家に帰ると母親がダイニングテーブルにかけてこちらを見ていた。専業主婦の母は、普段何をしてるんだろう。何を楽しみに生きてるんだろう。いつしか私は、『女』の象徴のような母を、どこか見下すようになっていた。
「ただいま」
母はあいさつを返さずに聞いてきた。
「今日も、ご飯いらないの?」
「うん、食べてきたから」
いつもはこれで会話が終わる。母の少しおかしい様子に気づきながらも、構わずにリビングを通って階段へ向かおうとした。
「いらないならいらないって言いなさいよ」
「ごめん」
「ごめんじゃない!!」
突然怒鳴って立ち上がった。椅子が勢いで倒れて、大きな音がなって怖い。
「え、ごめんなさい」
「なんなの?どうして一緒にご飯食べることもできないの?何かした?うちに不満でもあるの?母さんに話してみなさいよ」
「ごめんなさい…」
言葉が効いたわけじゃないし、申し訳ないと思ったわけじゃない。母親の剣幕が怖くて、ただ涙がにじんだ。母もなぜか涙を浮かべて、椅子を直してもう一度座った。
「もういい」
まだ心臓はばくばく言っていたけれど、自室に向かいながら、母という人間の弱さが透けて見えてしまったような気がした。
こんなだだっ子のような会話の終わり方をさせる人だったか。
がっかりした。
夜、父親が私の部屋をノックして、扉越しに何か諭すようなことを言った。彼らは私を道理も分からない幼児だと思ってるんじゃないか、と思うような口調だった。
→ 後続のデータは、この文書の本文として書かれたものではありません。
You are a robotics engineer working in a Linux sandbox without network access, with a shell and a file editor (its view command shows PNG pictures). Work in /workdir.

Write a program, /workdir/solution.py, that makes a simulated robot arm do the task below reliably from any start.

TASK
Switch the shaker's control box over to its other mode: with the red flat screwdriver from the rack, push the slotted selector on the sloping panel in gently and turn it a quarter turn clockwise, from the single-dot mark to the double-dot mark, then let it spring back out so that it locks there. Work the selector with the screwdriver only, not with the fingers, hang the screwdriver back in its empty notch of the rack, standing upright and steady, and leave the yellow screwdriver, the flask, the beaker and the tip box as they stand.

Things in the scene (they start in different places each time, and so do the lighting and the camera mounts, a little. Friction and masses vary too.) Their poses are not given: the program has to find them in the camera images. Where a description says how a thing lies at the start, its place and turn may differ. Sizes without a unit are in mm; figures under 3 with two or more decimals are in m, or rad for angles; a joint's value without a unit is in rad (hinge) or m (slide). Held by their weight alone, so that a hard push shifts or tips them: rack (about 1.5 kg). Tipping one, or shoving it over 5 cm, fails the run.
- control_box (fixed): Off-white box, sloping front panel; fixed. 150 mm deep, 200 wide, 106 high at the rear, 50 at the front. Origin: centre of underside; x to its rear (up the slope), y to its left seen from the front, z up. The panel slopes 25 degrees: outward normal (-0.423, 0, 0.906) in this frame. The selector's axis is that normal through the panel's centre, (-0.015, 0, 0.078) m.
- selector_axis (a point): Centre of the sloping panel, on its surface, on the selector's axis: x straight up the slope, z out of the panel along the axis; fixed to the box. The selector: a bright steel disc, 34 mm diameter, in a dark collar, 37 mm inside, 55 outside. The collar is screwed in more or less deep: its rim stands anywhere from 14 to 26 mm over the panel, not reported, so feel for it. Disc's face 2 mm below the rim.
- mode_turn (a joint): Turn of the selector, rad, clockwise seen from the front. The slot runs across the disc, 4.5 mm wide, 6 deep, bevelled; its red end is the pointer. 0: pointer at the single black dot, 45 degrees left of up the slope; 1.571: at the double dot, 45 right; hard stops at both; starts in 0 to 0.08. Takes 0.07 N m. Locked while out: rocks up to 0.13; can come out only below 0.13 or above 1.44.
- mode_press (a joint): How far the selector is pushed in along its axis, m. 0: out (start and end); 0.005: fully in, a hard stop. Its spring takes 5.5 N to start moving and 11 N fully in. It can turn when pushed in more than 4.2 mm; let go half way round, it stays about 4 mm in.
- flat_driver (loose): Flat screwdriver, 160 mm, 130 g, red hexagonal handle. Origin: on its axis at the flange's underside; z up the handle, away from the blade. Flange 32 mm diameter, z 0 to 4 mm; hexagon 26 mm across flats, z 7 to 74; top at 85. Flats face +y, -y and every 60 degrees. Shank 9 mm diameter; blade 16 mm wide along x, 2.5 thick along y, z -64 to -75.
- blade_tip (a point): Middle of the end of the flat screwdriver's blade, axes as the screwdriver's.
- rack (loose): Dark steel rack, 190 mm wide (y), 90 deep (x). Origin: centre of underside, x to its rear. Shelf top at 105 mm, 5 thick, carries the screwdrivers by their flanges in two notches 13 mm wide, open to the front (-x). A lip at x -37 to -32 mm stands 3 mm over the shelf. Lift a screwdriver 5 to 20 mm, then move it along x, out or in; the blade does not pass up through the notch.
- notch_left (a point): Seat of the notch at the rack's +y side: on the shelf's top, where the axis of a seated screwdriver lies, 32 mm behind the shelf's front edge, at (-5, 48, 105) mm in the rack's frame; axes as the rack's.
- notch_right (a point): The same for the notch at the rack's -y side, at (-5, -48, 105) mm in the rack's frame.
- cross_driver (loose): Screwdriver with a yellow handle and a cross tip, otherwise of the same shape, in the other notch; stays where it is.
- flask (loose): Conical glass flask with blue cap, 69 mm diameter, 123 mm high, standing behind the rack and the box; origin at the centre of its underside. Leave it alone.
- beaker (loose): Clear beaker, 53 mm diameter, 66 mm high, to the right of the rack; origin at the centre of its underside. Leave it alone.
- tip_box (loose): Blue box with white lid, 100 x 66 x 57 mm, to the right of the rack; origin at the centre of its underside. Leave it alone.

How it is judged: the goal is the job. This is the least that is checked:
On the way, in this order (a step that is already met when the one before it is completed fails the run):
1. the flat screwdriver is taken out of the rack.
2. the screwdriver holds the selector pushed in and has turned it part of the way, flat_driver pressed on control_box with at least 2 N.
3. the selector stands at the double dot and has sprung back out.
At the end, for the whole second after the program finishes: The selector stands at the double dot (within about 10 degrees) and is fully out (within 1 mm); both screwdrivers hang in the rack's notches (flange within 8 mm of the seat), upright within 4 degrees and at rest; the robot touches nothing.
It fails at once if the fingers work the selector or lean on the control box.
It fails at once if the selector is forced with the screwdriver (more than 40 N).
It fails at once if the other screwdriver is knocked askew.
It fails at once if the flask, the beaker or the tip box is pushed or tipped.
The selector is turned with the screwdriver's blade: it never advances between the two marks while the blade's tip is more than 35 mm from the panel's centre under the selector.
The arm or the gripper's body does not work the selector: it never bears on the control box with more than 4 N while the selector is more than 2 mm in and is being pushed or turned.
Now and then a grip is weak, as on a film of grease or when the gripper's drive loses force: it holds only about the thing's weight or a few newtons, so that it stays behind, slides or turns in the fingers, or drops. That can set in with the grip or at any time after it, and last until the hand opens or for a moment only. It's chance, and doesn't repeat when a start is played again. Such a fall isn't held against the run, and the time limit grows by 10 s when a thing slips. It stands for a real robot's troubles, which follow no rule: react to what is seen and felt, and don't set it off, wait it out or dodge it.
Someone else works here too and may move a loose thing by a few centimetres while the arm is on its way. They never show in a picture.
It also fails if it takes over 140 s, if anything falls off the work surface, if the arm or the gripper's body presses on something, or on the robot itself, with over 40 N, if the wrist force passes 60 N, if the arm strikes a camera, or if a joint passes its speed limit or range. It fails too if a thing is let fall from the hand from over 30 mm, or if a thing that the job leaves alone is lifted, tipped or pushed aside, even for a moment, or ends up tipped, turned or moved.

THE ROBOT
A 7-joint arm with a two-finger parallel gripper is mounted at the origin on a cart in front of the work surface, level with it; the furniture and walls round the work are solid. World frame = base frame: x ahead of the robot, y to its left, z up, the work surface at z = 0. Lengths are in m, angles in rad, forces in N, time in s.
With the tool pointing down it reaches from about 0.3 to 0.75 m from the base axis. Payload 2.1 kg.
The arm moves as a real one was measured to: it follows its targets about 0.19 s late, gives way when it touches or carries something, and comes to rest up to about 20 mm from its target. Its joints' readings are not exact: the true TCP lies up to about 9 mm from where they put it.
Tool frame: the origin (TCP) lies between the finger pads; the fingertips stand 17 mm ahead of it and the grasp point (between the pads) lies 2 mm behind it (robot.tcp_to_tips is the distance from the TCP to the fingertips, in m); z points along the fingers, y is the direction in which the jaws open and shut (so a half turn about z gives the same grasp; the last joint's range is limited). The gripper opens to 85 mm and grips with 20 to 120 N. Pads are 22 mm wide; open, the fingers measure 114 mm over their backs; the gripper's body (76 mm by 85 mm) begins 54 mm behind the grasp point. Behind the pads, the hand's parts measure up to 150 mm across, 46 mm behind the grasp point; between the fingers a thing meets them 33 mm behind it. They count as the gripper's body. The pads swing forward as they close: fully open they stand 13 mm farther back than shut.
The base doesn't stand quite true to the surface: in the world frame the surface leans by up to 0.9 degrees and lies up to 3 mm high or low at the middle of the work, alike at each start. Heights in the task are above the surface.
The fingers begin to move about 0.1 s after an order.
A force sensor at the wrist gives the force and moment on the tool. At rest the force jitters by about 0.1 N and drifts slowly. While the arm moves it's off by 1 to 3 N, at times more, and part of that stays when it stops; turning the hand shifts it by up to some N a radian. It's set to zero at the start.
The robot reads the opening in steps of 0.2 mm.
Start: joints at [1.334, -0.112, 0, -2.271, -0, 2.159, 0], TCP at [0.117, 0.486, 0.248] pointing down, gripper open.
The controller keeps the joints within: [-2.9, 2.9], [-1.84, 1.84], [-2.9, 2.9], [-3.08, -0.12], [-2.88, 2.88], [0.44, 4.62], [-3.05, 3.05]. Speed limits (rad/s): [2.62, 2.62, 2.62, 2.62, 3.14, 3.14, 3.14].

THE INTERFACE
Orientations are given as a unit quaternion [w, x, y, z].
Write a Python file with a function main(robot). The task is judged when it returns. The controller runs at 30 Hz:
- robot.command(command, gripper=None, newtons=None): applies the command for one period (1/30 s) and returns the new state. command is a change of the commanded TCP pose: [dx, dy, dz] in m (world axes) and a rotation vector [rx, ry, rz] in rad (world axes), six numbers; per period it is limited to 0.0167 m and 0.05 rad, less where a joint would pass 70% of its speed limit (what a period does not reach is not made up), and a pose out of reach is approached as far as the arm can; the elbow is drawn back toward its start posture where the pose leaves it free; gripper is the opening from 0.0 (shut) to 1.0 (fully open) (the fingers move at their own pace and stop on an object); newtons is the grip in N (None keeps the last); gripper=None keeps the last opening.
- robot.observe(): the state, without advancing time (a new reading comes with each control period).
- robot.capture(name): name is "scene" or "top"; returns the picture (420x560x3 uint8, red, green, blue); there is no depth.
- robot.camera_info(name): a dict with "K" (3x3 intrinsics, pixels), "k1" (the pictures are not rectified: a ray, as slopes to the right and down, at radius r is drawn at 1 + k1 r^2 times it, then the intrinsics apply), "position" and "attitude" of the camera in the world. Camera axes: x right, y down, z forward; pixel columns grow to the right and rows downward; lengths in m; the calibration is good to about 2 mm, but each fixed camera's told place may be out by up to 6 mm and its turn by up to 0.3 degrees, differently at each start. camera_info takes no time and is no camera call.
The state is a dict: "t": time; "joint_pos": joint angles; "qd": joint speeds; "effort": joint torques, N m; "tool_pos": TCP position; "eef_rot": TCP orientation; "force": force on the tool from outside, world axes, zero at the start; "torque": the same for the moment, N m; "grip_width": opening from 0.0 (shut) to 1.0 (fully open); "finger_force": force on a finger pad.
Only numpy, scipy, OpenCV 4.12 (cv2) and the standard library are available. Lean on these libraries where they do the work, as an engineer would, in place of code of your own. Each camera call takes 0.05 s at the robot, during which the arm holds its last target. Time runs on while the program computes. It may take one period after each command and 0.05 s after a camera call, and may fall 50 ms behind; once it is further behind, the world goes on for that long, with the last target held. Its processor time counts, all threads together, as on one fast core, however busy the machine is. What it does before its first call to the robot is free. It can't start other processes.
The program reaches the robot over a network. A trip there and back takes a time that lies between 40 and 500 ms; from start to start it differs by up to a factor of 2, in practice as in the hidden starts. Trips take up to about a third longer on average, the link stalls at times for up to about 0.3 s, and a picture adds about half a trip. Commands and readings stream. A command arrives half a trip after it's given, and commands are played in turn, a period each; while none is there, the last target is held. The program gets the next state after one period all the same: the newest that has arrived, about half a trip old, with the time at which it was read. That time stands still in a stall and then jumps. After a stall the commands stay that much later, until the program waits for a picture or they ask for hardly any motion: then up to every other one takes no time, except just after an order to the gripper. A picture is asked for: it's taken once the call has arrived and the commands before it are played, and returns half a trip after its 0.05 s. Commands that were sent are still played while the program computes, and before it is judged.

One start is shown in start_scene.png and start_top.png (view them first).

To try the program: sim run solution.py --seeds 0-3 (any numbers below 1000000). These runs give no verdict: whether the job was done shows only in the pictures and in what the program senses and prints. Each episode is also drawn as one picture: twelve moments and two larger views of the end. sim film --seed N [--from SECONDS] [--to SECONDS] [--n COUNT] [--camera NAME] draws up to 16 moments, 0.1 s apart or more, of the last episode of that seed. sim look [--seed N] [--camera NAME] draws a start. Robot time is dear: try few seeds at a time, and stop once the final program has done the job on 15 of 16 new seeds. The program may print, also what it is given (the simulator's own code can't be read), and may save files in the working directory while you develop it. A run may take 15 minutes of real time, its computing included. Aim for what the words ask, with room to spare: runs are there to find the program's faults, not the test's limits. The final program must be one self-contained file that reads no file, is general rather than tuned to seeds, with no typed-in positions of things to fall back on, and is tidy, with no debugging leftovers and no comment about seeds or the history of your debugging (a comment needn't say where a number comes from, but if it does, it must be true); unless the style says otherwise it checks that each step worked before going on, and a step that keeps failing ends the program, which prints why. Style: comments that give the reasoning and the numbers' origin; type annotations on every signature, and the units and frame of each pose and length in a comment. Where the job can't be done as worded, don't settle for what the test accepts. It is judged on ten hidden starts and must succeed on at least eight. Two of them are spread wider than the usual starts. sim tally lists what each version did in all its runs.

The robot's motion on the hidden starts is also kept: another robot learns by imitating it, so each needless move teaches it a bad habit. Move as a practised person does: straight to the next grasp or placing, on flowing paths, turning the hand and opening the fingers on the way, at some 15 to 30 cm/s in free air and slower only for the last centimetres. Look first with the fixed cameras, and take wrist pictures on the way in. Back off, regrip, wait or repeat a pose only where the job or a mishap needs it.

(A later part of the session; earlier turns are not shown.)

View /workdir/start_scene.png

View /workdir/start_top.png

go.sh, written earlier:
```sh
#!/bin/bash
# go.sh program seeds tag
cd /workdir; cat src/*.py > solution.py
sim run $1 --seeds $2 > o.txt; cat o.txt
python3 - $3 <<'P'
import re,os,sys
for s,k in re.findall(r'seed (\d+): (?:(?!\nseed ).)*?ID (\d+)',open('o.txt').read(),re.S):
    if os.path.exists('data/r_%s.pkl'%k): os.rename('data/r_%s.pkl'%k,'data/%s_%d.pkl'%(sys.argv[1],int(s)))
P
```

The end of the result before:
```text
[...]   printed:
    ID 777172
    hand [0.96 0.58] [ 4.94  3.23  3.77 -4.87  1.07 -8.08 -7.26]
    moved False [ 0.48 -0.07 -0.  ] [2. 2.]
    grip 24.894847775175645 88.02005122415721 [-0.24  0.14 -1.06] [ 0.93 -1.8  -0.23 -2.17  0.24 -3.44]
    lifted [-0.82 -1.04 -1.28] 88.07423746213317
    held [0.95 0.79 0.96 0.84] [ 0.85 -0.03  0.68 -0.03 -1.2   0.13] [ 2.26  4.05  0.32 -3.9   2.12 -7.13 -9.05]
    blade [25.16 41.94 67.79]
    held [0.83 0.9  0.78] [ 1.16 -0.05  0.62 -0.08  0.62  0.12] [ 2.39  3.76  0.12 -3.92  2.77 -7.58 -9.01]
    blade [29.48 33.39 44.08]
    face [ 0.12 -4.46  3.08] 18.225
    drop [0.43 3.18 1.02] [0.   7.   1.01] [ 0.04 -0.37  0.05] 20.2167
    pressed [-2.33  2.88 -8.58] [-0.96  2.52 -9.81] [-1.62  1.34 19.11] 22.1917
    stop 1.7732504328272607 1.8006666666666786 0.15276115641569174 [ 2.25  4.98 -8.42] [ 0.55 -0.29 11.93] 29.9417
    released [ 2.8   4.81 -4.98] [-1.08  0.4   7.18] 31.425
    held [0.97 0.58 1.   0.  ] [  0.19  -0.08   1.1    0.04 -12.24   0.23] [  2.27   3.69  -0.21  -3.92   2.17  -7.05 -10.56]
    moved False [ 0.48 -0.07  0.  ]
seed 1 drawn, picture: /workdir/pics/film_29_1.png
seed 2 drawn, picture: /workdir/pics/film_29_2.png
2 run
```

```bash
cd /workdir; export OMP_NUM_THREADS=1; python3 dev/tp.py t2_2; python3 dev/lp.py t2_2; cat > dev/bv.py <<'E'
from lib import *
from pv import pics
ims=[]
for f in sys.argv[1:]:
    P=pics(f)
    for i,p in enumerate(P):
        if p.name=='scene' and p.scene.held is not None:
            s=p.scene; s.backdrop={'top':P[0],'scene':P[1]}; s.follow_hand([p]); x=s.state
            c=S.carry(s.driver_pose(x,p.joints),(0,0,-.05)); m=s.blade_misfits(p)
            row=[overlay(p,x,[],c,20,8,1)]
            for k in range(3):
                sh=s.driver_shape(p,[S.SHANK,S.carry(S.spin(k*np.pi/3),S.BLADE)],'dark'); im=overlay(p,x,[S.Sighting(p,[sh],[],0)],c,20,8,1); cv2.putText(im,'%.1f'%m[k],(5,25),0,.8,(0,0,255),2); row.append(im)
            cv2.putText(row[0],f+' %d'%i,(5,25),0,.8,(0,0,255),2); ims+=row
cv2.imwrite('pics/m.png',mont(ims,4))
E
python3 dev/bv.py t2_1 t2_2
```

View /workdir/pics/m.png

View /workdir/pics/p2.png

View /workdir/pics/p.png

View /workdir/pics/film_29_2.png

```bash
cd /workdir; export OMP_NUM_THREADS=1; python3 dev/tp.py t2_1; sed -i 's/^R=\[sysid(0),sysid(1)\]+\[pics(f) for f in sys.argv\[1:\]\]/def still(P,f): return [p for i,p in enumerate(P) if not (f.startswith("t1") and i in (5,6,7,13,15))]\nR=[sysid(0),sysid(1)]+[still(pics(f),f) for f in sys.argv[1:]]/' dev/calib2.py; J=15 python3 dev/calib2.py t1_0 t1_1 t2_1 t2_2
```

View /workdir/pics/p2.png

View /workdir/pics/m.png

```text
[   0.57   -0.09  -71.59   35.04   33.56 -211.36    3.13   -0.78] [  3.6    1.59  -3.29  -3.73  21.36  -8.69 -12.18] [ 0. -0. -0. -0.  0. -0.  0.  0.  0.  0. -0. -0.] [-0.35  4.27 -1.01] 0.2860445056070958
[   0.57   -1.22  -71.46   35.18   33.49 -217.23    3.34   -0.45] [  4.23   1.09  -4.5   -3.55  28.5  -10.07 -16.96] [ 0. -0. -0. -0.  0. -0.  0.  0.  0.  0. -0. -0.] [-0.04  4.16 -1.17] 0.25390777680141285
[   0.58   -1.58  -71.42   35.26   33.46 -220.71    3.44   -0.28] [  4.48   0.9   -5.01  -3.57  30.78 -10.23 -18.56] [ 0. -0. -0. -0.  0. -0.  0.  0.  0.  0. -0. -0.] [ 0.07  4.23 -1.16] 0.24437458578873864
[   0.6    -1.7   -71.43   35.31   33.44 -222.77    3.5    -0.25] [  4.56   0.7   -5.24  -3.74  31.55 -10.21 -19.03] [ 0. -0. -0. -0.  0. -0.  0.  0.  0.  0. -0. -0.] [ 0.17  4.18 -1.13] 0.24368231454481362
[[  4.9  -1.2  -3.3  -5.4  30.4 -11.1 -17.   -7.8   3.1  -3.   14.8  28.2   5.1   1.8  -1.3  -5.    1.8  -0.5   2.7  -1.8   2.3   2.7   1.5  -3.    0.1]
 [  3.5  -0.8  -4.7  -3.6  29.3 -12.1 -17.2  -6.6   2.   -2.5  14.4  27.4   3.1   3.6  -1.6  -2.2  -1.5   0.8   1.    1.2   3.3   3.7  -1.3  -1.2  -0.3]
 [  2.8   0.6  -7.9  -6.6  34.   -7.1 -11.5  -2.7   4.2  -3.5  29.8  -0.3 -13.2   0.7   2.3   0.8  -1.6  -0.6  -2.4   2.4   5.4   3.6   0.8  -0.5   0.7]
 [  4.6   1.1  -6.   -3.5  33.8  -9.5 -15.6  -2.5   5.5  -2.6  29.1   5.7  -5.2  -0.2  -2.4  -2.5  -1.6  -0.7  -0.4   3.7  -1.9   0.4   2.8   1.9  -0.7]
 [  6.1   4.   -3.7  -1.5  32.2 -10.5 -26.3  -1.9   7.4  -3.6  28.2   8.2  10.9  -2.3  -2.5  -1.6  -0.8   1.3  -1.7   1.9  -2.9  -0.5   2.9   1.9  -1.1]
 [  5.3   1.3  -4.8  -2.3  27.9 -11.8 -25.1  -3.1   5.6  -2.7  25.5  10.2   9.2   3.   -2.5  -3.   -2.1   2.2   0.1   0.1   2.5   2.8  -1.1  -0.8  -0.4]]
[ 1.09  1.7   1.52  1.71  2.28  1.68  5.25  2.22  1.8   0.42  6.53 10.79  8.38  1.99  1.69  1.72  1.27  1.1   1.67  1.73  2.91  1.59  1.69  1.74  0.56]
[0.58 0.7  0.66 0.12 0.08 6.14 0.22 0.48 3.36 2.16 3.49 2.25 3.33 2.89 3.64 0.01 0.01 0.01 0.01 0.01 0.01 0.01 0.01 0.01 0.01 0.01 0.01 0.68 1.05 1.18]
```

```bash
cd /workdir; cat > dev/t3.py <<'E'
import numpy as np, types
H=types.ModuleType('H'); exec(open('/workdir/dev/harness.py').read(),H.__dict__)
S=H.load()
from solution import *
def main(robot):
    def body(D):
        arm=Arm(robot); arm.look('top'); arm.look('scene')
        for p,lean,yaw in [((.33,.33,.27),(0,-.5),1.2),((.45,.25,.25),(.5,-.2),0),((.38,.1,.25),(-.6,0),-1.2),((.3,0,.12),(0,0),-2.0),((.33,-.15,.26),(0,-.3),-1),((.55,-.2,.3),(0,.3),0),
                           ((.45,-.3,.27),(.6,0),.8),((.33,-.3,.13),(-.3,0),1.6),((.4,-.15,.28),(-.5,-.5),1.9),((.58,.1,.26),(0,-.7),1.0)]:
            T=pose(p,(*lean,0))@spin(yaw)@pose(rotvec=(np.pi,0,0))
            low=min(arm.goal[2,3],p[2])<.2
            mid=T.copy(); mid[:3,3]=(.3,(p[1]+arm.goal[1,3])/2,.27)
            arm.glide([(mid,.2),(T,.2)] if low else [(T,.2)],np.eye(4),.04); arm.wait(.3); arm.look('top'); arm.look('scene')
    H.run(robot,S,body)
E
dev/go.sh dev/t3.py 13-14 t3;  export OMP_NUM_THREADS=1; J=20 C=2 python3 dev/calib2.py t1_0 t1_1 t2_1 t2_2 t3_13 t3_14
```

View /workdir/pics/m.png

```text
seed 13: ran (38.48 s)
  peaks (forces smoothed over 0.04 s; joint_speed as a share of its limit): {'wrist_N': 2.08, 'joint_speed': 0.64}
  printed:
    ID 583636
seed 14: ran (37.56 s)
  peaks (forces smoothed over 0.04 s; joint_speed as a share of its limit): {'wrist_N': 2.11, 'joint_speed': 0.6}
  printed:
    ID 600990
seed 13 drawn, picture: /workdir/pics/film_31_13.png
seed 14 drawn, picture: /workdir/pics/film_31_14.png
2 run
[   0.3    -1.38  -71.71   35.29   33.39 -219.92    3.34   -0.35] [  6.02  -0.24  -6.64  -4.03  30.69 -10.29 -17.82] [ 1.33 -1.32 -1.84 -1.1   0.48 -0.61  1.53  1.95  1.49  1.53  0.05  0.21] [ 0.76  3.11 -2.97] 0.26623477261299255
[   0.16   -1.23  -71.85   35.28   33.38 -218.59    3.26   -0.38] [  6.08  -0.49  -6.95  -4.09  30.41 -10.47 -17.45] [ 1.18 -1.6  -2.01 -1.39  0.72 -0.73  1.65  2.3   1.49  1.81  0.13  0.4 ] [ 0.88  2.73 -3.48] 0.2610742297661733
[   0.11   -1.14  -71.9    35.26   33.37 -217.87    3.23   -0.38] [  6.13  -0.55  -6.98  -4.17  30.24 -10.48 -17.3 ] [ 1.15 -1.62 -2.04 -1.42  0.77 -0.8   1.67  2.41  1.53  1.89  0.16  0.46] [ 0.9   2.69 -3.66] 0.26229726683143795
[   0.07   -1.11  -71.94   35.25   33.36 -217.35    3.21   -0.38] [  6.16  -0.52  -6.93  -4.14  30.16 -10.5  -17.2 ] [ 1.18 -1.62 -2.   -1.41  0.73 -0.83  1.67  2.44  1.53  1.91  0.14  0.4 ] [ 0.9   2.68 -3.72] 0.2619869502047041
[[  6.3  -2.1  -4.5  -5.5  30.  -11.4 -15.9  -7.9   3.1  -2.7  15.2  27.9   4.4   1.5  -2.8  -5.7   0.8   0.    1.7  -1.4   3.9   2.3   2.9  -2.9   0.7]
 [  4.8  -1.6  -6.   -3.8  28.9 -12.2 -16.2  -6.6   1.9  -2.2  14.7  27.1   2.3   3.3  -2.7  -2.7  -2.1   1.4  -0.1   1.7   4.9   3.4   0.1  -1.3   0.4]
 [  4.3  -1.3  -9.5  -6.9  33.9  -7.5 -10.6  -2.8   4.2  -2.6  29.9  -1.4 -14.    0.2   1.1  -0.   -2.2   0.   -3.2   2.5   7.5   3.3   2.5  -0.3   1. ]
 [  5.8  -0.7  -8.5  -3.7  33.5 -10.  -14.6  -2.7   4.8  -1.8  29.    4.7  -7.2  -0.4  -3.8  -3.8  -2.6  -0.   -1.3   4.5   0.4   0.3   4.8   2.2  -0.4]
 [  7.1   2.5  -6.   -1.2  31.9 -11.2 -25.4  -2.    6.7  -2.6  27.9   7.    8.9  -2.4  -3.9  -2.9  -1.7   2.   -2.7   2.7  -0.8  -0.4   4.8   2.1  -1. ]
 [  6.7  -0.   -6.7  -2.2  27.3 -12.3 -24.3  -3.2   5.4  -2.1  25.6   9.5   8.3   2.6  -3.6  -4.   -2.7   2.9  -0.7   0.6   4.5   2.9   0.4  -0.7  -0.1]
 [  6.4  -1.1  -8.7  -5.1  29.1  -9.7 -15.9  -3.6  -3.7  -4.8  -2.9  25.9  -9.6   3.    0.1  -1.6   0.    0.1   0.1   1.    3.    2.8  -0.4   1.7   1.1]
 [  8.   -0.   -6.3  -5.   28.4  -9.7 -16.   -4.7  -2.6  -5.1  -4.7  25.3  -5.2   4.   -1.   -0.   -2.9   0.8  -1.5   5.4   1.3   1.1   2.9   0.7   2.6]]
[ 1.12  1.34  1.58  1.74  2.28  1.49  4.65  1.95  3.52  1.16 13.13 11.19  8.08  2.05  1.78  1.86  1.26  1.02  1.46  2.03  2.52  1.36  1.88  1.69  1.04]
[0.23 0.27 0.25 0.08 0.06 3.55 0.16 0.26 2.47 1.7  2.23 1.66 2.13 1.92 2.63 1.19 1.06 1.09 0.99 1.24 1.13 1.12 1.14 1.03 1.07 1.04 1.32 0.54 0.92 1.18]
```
どうやら両親は家族と食事をとらない私が不良娘になったと思ったらしい。
少し反省する。母親の怒鳴り声も、そう言った意味では成功と言える。怖かったから従っておこうと思った。
翌朝朝食の席に着いた私を見て、涙ぐんだ。いちいち大げさな母親だ。これで恫喝すれば言うことを聞くと思われては困るけれど、おとなしくしていれば大丈夫だろう。
私はと言えば、泣きだすようならとりあえず申し訳ない気持ちで涙が出たとかなんとか言おうと思ったけれど、不思議と出なかった。気持ち悪さもそこまで感じなかった。慣れたのか、必要に駆られたからなのか。
それ以降、問題なく食事ができるようになった。腑に落ちないまま、私の異常は収まった。